Would you recommend it?

I’d recommend it. 100%. Although it was very full on – definitely need weekend breaks away from the city! Accent isn’t as scary as everyone pitches it to be – after a week or two you quickly get accustomed to it.

Em

Why did you choose Buenos Aires?

I chose to move to Buenos Aires on a bit of a whim, enticed by vague ideas of delicious wine, steak and tango. We completed a TEFL course during third year (in hindsight, a mistake on top of the degree), saved a bit of money after graduating, did a bit of Duolingo, and set off. It took a few weeks to find work, there are quite a few agencies that will help you find contacts, such as ‘tuprofedeingles’ and ‘beelingue’ – however, they can also take quite a significant cut of your pay so watch out! Once you establish a good relationship with your students they will recommend you to friends and colleagues and you can build your own network.

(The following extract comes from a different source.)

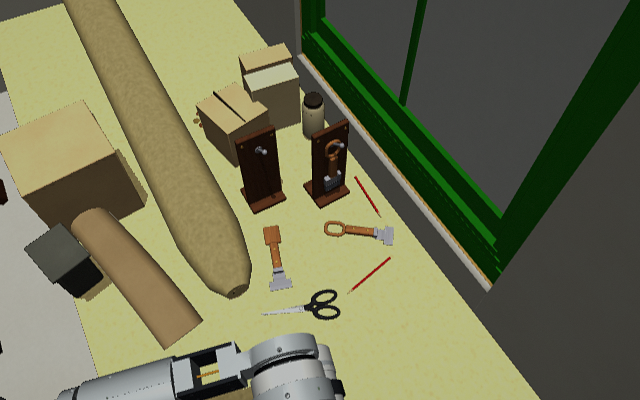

We did the TEFL Academy online course which was around £200 and included 148 hours of (quite dry) online learning and a twenty-hour intensive weekend course. It’s not exactly thrilling but it does the job if you just want the basics and the certificate. Another option is the CELTA course, which costs a lot more and is far more intense, but will give you better experience, more confidence and more job opportunities.

Overall, how was it?

Overall, my experience in Buenos Aires was unforgettable: I’d return in a heartbeat and I’d recommend it to anyone. Just remember to go exploring, to make Argentinian friends and, most of all, to be patient – things might not work as smoothly as they do in the UK, but they certainly have some valuable lessons to teach us about slowing down and experiencing everything it has to offer.

This article dates back to pre COVID-19.